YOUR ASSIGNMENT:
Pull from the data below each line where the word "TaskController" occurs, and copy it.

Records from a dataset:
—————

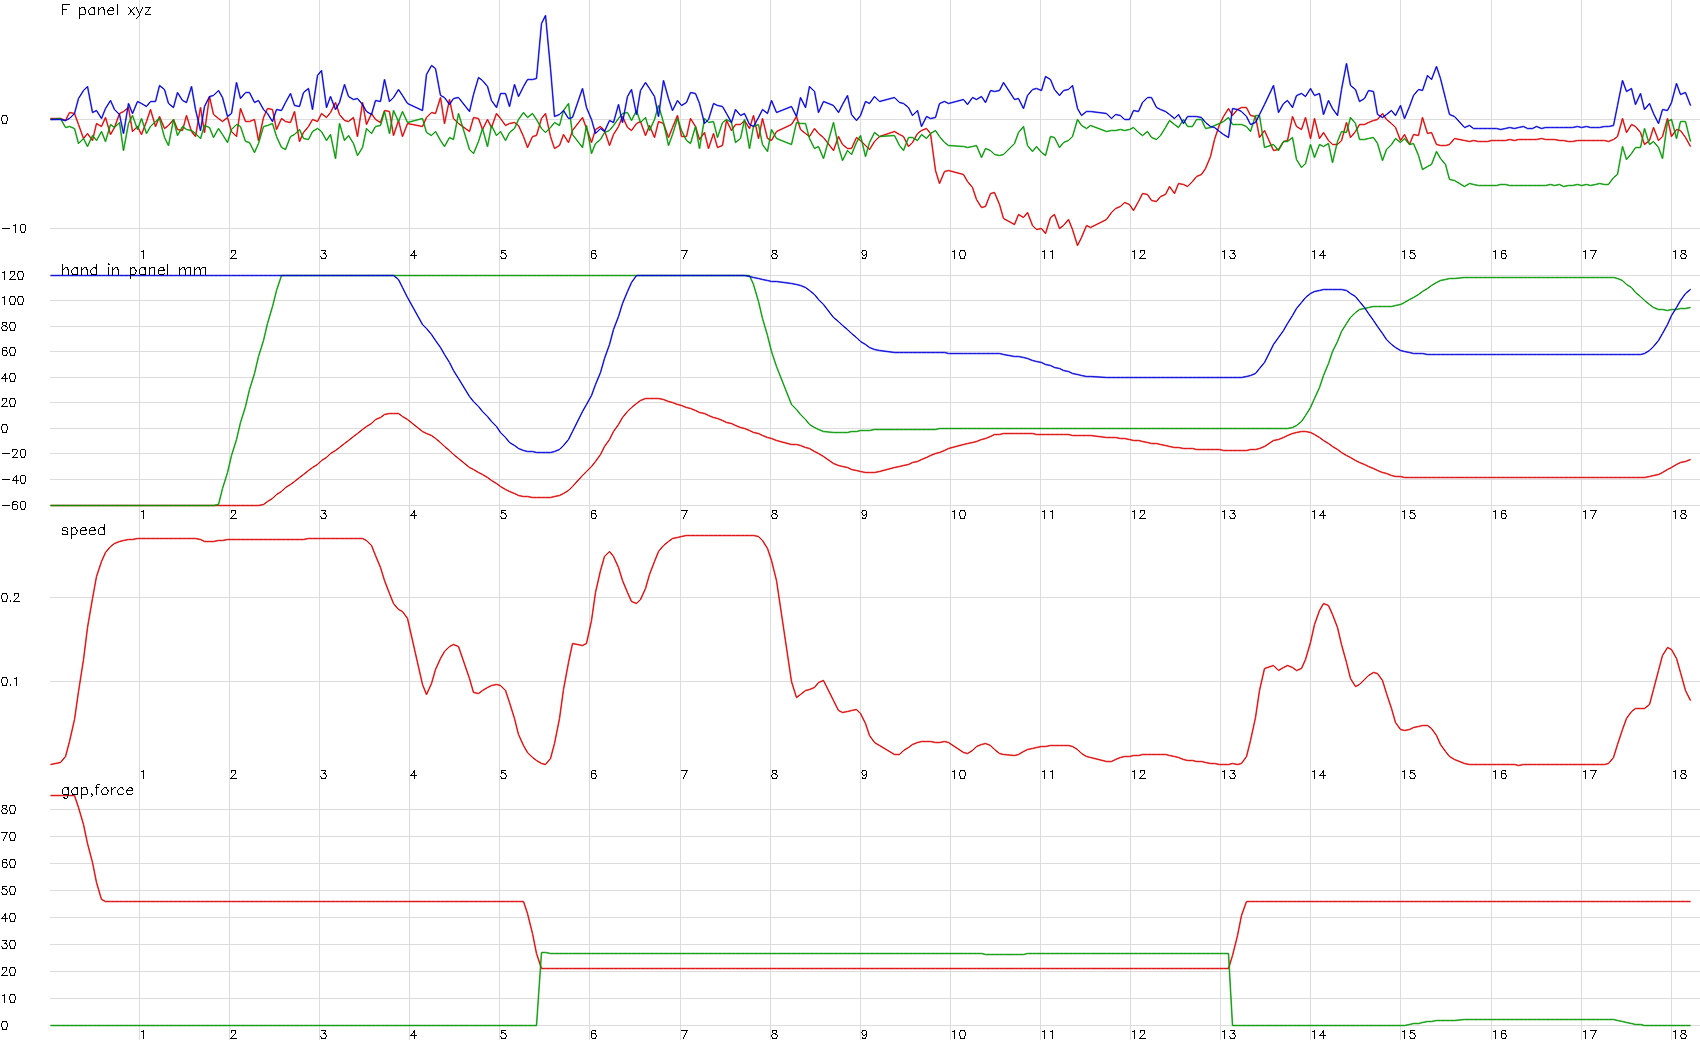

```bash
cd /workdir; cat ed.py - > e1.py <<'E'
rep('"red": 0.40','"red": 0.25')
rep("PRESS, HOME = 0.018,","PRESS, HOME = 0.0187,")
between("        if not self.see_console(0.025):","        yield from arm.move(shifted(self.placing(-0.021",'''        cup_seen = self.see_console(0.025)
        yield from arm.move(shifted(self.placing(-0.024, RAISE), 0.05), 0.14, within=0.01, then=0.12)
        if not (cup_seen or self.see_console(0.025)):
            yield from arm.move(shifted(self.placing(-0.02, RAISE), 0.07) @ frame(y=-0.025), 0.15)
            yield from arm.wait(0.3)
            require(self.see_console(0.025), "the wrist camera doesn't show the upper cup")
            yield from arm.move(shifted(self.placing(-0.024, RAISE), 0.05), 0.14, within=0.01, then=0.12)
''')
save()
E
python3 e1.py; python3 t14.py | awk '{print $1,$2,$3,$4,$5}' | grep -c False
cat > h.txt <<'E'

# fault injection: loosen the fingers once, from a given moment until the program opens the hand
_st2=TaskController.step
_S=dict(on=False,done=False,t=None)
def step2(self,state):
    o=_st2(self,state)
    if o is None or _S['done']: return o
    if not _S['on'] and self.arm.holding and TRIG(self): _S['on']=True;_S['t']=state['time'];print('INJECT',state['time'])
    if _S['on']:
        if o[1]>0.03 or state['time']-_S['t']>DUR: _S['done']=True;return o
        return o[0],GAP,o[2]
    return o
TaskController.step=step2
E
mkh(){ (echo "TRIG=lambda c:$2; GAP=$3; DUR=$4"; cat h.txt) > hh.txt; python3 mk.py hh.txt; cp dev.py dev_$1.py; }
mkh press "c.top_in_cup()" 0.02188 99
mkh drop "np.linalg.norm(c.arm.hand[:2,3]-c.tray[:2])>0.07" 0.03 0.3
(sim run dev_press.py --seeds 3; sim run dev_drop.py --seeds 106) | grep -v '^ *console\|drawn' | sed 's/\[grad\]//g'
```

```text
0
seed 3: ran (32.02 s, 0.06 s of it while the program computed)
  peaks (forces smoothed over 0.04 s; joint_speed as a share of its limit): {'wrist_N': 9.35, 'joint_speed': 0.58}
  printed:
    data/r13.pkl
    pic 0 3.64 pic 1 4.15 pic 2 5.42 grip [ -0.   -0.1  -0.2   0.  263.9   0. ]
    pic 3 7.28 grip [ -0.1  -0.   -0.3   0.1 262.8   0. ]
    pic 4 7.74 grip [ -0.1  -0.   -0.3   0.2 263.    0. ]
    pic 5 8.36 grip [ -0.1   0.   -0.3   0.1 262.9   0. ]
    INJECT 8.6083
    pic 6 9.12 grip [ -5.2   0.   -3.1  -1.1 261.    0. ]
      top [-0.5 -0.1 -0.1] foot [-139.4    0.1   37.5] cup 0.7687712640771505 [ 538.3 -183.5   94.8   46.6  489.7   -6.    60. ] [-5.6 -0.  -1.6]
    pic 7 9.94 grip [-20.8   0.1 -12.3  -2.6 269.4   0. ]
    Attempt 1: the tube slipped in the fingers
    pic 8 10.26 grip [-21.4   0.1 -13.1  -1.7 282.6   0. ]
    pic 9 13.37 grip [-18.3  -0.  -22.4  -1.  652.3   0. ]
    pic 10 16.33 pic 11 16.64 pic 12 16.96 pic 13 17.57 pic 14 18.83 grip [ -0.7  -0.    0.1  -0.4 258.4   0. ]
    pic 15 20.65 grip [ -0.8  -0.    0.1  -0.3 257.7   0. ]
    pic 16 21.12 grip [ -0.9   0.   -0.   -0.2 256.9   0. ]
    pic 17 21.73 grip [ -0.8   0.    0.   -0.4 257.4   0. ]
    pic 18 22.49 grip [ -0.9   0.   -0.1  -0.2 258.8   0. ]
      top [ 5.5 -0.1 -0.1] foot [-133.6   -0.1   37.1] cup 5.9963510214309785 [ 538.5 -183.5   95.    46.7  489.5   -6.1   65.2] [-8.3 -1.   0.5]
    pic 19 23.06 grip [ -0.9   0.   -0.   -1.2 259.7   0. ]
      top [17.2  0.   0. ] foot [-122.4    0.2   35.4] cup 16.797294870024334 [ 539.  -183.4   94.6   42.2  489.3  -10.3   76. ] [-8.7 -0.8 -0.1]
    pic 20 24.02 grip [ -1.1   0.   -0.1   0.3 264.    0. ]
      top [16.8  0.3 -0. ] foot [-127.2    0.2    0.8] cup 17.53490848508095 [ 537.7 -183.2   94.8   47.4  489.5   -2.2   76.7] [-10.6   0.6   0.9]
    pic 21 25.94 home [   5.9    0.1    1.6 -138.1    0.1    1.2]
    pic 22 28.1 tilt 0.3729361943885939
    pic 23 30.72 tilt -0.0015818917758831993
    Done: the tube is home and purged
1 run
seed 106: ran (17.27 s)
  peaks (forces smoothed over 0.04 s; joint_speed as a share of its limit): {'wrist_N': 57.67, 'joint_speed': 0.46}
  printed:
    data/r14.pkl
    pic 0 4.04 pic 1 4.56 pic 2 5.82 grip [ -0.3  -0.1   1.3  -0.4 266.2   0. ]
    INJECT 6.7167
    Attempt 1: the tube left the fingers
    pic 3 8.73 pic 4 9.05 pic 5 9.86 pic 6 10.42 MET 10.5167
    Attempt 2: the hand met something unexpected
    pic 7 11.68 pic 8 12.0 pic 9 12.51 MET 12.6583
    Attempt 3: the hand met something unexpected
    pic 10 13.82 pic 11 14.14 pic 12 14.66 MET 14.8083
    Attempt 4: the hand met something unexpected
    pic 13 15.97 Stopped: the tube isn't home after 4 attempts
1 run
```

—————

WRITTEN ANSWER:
_st2=TaskController.step
TaskController.step=step2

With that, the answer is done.